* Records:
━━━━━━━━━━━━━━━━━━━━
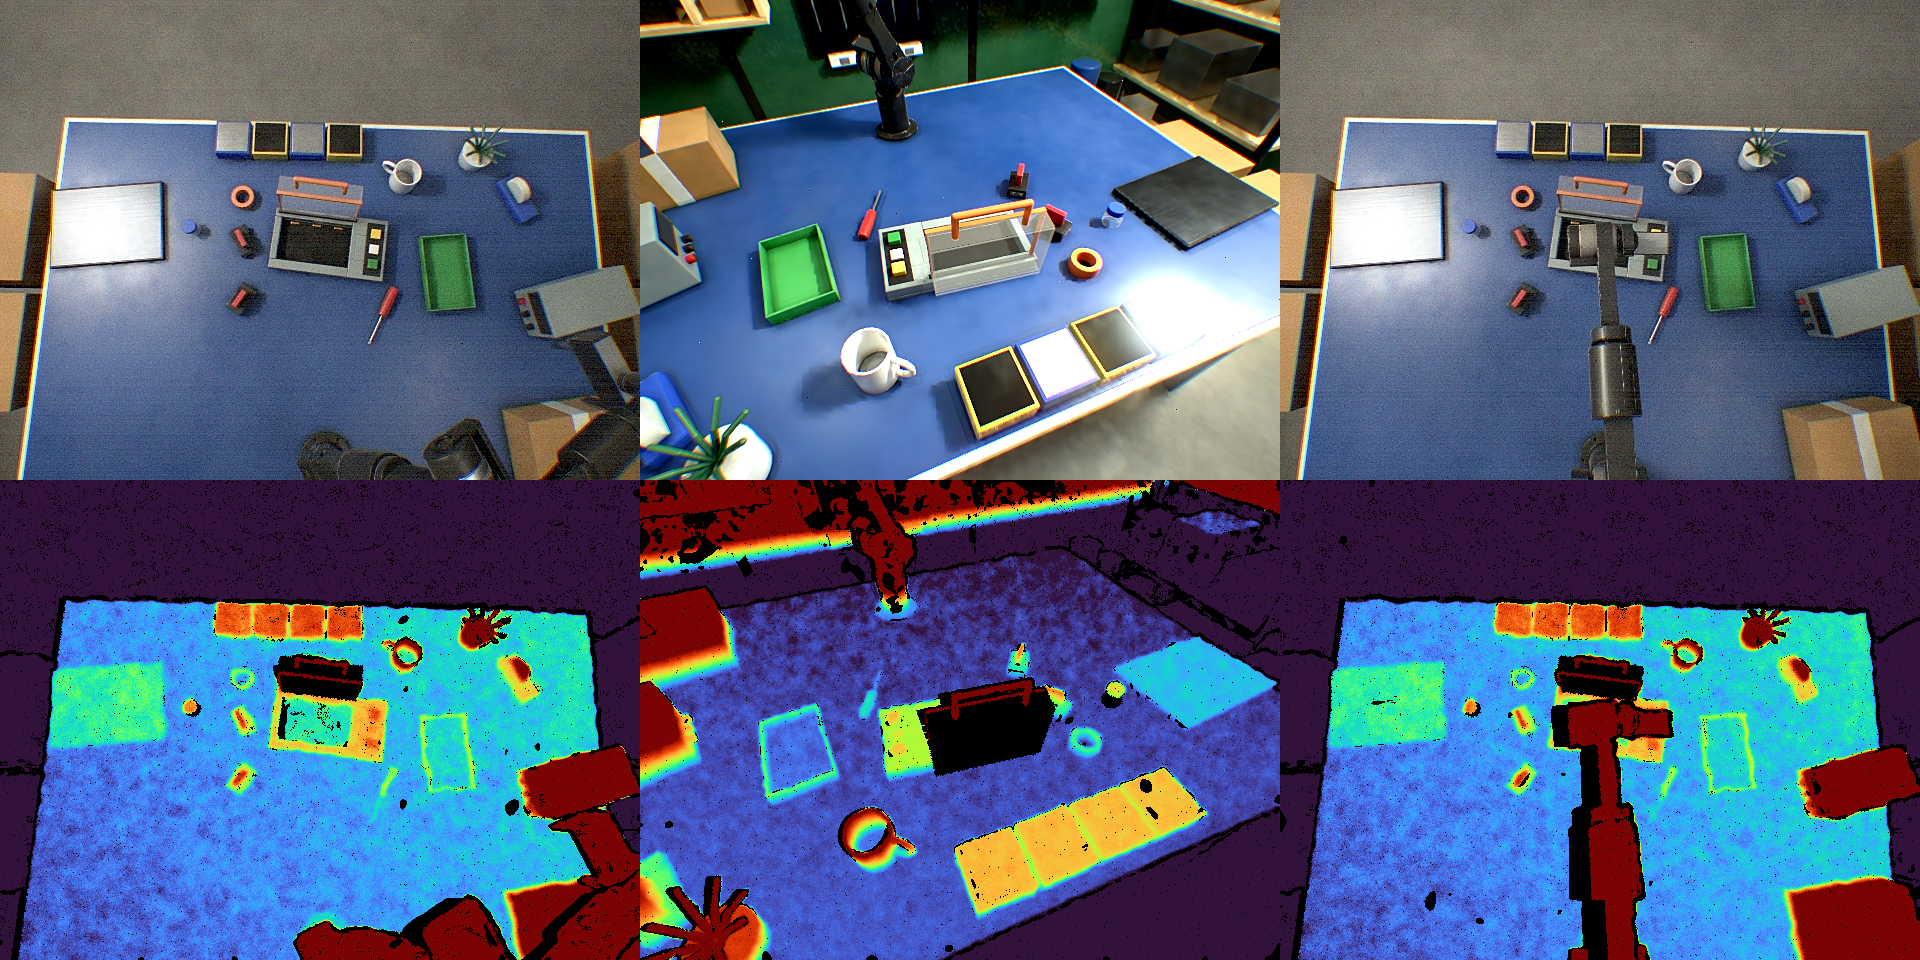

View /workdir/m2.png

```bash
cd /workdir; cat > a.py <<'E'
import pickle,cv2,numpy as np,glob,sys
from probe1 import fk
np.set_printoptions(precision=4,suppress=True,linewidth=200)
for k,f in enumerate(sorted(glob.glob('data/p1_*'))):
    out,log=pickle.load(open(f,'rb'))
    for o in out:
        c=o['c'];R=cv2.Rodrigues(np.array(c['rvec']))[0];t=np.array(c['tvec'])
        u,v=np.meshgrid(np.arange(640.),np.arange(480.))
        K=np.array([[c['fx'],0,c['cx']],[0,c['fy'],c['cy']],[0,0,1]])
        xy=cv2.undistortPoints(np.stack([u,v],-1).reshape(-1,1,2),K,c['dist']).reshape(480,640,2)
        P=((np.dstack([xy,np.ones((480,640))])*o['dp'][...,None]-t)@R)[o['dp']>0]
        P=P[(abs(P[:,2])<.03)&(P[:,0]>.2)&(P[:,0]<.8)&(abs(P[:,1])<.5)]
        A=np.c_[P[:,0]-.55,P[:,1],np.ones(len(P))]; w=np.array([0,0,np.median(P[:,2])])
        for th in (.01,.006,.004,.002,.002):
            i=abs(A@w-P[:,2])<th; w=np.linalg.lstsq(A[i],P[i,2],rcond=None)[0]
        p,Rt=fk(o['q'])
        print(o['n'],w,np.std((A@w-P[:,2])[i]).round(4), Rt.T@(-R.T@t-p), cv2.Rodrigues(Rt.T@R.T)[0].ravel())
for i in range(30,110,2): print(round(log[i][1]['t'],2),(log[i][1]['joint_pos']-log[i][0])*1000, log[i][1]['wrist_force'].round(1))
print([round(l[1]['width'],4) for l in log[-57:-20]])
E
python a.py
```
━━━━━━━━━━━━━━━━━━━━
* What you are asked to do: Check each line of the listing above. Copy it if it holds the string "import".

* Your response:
import pickle,cv2,numpy as np,glob,sys
from probe1 import fk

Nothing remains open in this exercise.